A proposito di canzoni che dopo 6 secondi o resti o te ne vai. Con ‘Only To Be There’, la canzone, resti: ipnotico arpeggiato di acustica, attesa ritmica da ‘Shout To The Top’ (Style Council, cose per vecchi) e un riff che chiama un altro ascolto, e un altro: «Dopo il primo mix ci siamo detti: “O piacerà un sacco, oppure non lo ascolterà nessuno”». Non si spiegano le canzoni, ma Pusterla è cortese e soddisfa la nostra curiosità: «‘Only To Be There’ racchiude l’idea che ho di ‘resistenza’, contrapposto a un vocabolo che non amo, ‘resilienza’. Ora: la resilienza è una proprietà dei metalli, non degli umani. Gli umani sono resistenti, non resilienti. Se io ti tiro un pugno, non tornerai come prima...». Resilienza a parte: «Cercavo un distacco da quanto di molto cupo, disturbante e disturbato si era prodotto in precedenza». Non che ‘Only To Be There’, l’album, non contenga episodi bui – ‘Safe And Clean’, l’invito a restare sulla barca che sta affondando invece di buttarsi prima che sia successo – ma i due della title-track non sono il mero resoconto di una vicenda amorosa che si spegne nel giro di una notte. La storia si ferma un attimo prima. Per proseguire altrove.

Tra le cose belle

“Me ne vado da questa città, la tragedia è finita e la poesia è solo creazione”. A chi mancasse la cupezza, tra le 28 tracce di ‘Only To Be There’ c’è molto ‘leaving’, molto partire. Come in ‘Leaving that town’, riuscito valzerone dell’addio: «Sì, parla di Losanna, del mio andarmene da lì con tutto ciò che questo è significato. Abbandonare un luogo significa abbandonare persone, vissuti, esperienze». E poi c’è il ‘leaving’ di ‘Away From You’, un “lontano da te“ da leggersi come “lontano da me”: «È ispirata dalla serie tv ‘Fringe’, puro entertainment americano con dentro un concetto interessante: due dimensioni separate all’interno delle quali la stessa persona ha due personalità opposte. Partendo da qui, ho pensato a un ‘Away From You’ come un abbandonare una versione di me stesso cui non posso fare più fare affidamento, un me stesso di divertimento, esagerazioni, vite spericolate. ‘Away From You’ è una sorta di lettera a un me stesso che non c’è più e che non voglio più vedere, nonostante mi mancherà».

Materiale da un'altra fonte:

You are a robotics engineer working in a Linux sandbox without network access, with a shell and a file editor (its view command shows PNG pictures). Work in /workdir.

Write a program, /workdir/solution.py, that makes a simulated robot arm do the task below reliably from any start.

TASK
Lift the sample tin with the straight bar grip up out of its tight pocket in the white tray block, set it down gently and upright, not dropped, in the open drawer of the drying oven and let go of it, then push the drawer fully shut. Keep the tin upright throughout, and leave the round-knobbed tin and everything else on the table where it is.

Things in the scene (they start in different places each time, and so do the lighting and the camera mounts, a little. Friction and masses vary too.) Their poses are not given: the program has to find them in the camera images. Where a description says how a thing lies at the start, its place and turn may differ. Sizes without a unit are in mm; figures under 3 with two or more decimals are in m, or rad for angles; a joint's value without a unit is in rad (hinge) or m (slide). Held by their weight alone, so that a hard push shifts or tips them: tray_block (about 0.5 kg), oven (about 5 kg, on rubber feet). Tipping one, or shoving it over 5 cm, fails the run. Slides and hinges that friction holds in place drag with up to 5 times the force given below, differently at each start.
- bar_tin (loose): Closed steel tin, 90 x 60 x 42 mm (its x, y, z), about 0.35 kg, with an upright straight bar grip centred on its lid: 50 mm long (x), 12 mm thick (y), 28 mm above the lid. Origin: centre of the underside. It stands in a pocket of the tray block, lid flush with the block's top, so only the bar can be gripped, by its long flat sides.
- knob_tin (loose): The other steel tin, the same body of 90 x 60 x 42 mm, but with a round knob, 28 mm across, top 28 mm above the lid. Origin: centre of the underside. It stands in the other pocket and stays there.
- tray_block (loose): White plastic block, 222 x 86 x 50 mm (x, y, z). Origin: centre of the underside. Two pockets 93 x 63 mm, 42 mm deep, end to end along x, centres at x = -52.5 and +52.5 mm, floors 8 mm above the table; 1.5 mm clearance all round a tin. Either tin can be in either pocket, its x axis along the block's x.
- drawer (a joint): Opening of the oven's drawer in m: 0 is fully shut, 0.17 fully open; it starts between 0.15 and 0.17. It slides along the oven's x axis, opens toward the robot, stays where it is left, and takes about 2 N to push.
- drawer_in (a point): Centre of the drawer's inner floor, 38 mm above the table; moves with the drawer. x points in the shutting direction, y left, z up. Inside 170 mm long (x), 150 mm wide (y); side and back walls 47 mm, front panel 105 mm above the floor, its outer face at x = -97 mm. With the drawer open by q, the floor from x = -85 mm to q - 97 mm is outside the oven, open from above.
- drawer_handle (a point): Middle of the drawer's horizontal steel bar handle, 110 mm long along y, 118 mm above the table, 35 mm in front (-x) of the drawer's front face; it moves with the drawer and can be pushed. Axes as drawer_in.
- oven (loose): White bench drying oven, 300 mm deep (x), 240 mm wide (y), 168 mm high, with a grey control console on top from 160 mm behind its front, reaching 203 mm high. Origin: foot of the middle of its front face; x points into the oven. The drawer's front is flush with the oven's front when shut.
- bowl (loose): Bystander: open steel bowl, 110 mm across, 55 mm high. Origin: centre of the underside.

Tra le cose che ci sono tanto piaciute c’è pure – con urlo liberatorio annesso, «l’uscita dalla mia comfort zone», la chiama Pusterla – ‘Get Bored With You’, dove l’annoiarsi è anche il bello dello stare insieme: «È molto semplice essere innamorati e felici finché non ci si annoia. C’è invece qualcosa di magico nella capacità di annoiarsi insieme, consapevoli che quella noia sia una parte fondamentale della vita». ‘Get Bored With You’ fa il pari, per ‘ciccia’ e per una certa poesia di fondo, con ‘Isabelle & The Lockdown’, il trovarsi bloccato a Lugano per disposizioni federali senza potersene andare a Losanna a salutare l’amico che non se la passa bene. «In quarantena, dalla mia finestra, vedevo ogni mattina una lucertola che prendeva il sole. L’ho chiamata Isabelle, lei lì immobile sotto il sole, senza preoccupazioni, e io a pensare di dover essere da un’altra parte, a spendere il tempo con qualcuno che non avrei potuto più vedere».

Leo Pusterla si dice felice, e cosi anche il Collettivo. «Cercheremo di ampliare il nostro pubblico a livello italiano, ma tra un anno ti scriverò che siamo tornati in studio, perché è la mia esigenza. Vorrei esplorare il jazz. In ‘Leaving That Town’ non ho suonato e si è creato qualcosa di nuovo...». Un futuro senza chitarra? Si, bello, ma poi chi le scrive le canzoni?